Счастье (Павленко) - страница 164

Она перевела дух и продолжала еще печальнее:

— А хотели бы вы вправду мужем мне стать, вы бы что сделали? Вы бы, Алексей Вениаминович, прежде всего жизнь свою с той женщиной мне рассказали, чтобы я поняла, сколько чего у вас в душе осталось Каприз какой-то у вас на меня! — в сердцах произнесла она и, высвободив из-за спины руку, отчаянно махнула ею перед собой. — Ну, только не от сердца этот каприз, нет, нет, не говорите мне, не от сердца. Себя вам было жалко, вы в тот час и меня пожалели, вот вам и вся любовь ваша.

— Что мне сказать сейчас тебе, Лена?.. Видно, мало и плохо обдумал я наше с тобой житье… Александре Ивановне я, конечно, отвечу сам, ты права…

— Да не в этом дело. Если вы что про меня задумали — давно надо было с ней поделиться. Ведь слушайте, Алексей Вениаминович, вы же ее любите, разве я не вижу, — как же так? Ушли, молчите, другую жизнь себе подобрали, а она?

— Ты о ней думала, Лена?

— А как же! Как же мне не думать, когда я по ее жизни хожу! И письма ее кое-какие, — теперь уж признаюсь, — я читала, вы — под стол, а я возьму, склею, прочту. Умная она женщина, Алексей Вениаминович. Читаю, бывало, ее письма и плачу. Вот, думаю, и меня бросите, как ее. А мне куда труднее будет, — у меня семья на руках. А вы что думаете, я на фронт бы не пошла? Может, сегодня в том же Берлине плясала б! Да у меня вот он — Берлин мой! — и она без обычной нежности кивнула на дверь, за которой слышался голос Танюшки. — Вот она, вся моя слава!

Воропаев слушал ее со смешанным чувством страха и уважения. Он молчал, не умея ничего объяснить ей, и ему было стыдно за свое молчание.

Но как объяснить, что его тяга к ней была глубоко человеческой, рожденной сиротством, растерянностью, которые так тяжело переживаются мужчинами, потерявшими одну и еще не нашедшими другую жизнь?

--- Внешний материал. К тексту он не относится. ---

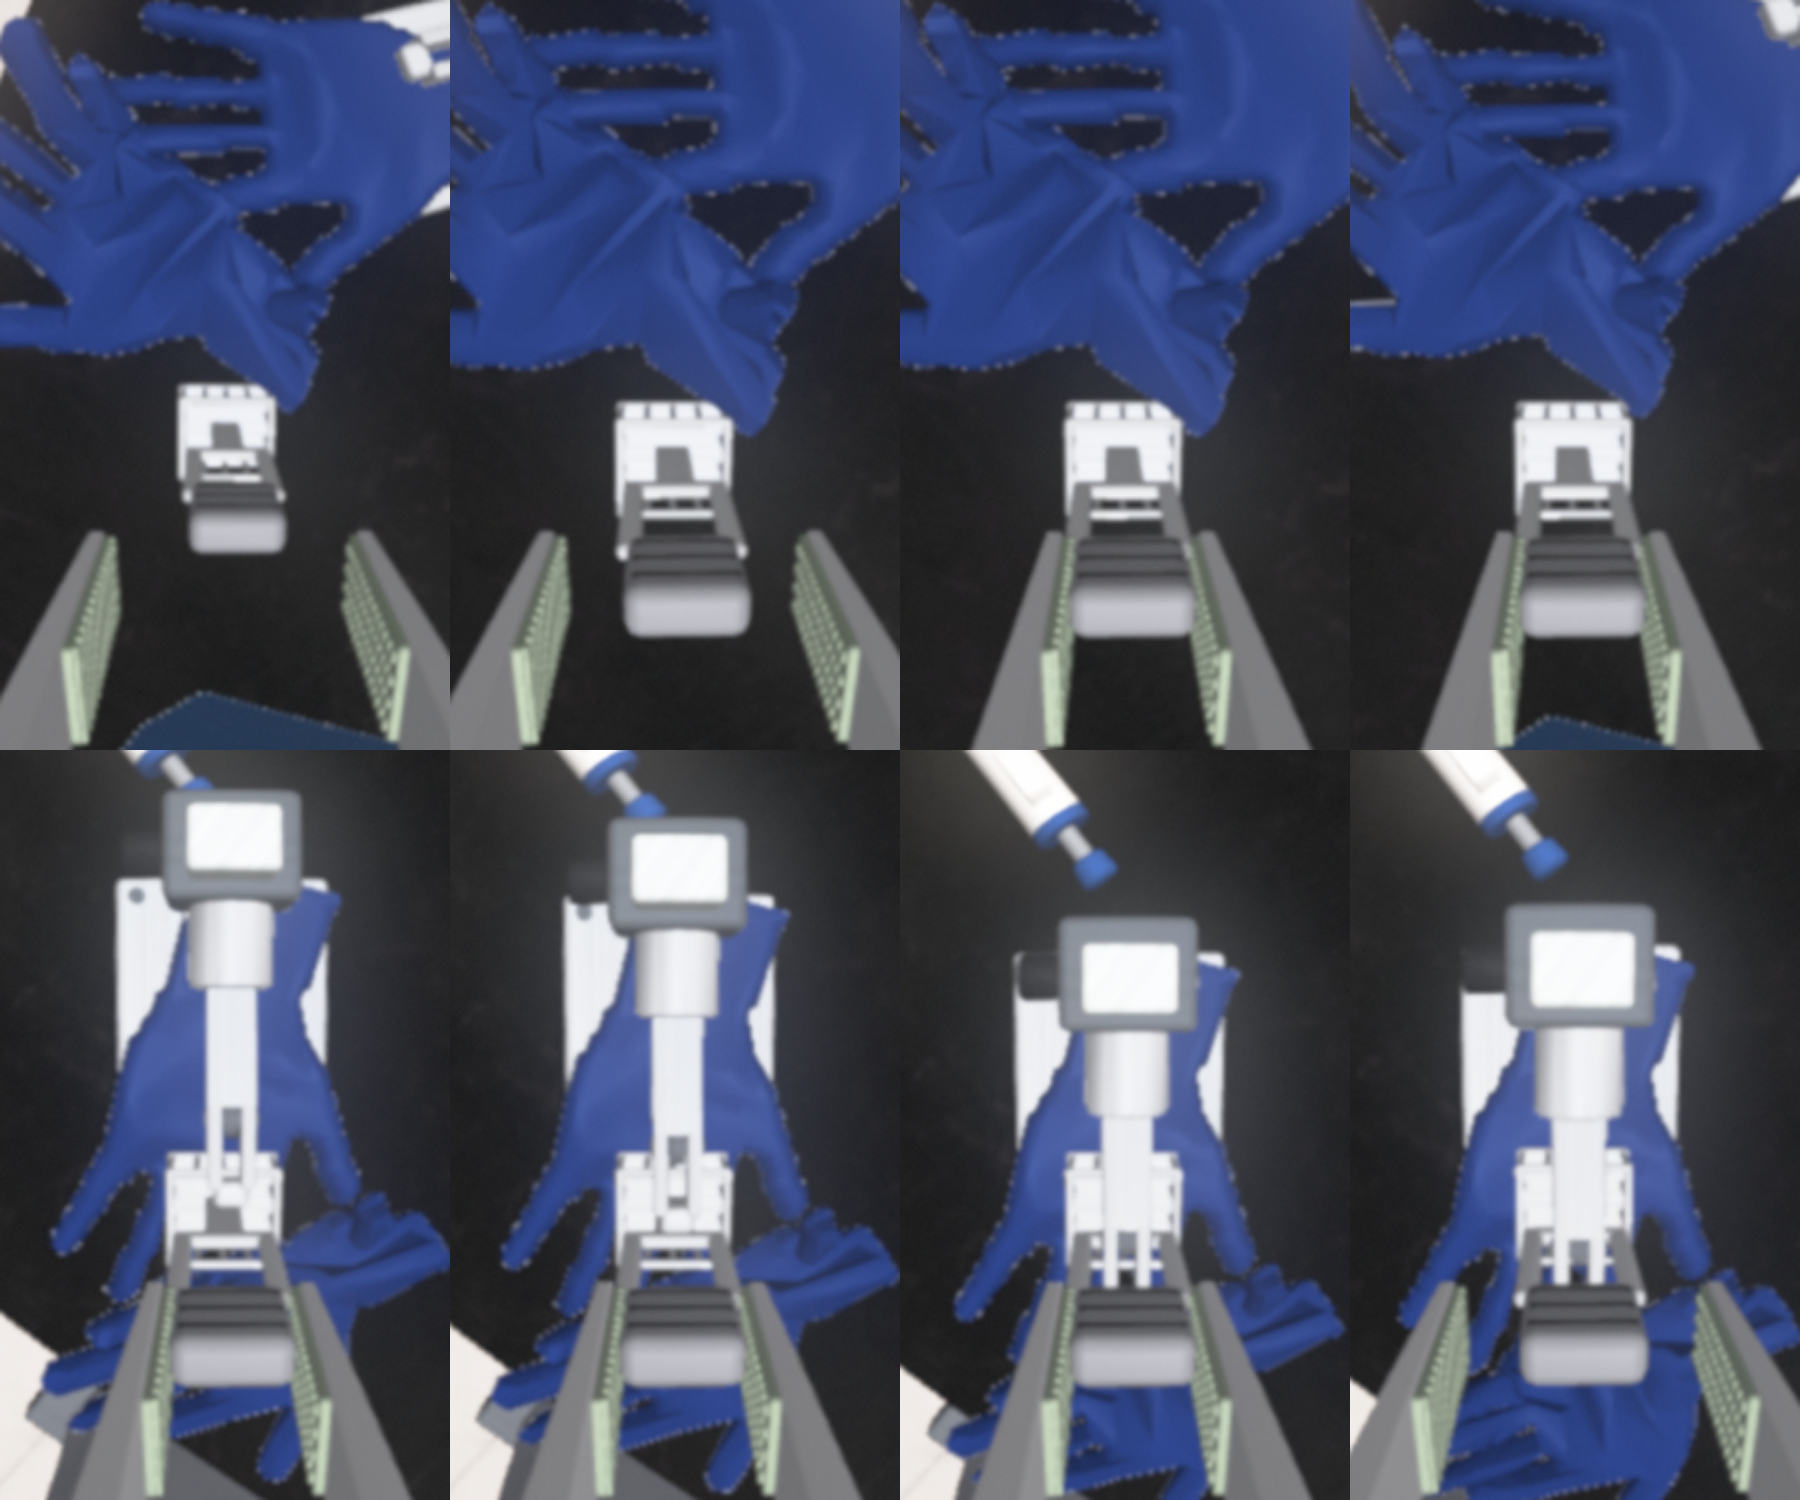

Да разве знал он, как строятся эти личные жизни? И что собственно можно было назвать его личной жизнью? Судьба молодых Поднебеско занимала его почти как собственная. Старый Цимбал, Ступина, Городцов — тоже были его семьей. Он не мог бы покинуть их без сожаления. Но он ясно отдавал себе отчет в том, что не так мечтала о семье Лена. У таких, как он, собственная семейная жизнь всегда занимала так мало места в сознании, что ее как бы и не было, и не к этому берегу направлял он свой парус. Можно даже, пожалуй, пожалеть об этом, но изменить ничего нельзя.

— Не говорите мне ничего, Алексей Вениаминович, — продолжала между тем Лена более спокойным и даже властным тоном. — Я ведь и сама не раз думала, пойдет или не пойдет наша с вами жизнь, а теперь вижу, ничего бы у нас с вами не вышло. Любить, Алексей Вениаминович, это, по-моему, верить, что человек, которого ты любишь, желает тебе только хорошего, а вы — желаете добра, а делаете мне зло. Вы хотели забыть Александру Ивановну, потому что вам жалко ее брать в свою жизнь… Плохо, мол, ей тут будет. А она, видать, не жалеет себя ни в чем, только бы поближе к вам быть. А вы не бойтесь. А я… мне, — ее тонкие шершавые губы, всегда спокойно смелые и иронические, вдруг изогнулись в трудной гримасе, — мне, видно, другую жизнь строить надо. За пазухой у вас не высидишь счастья.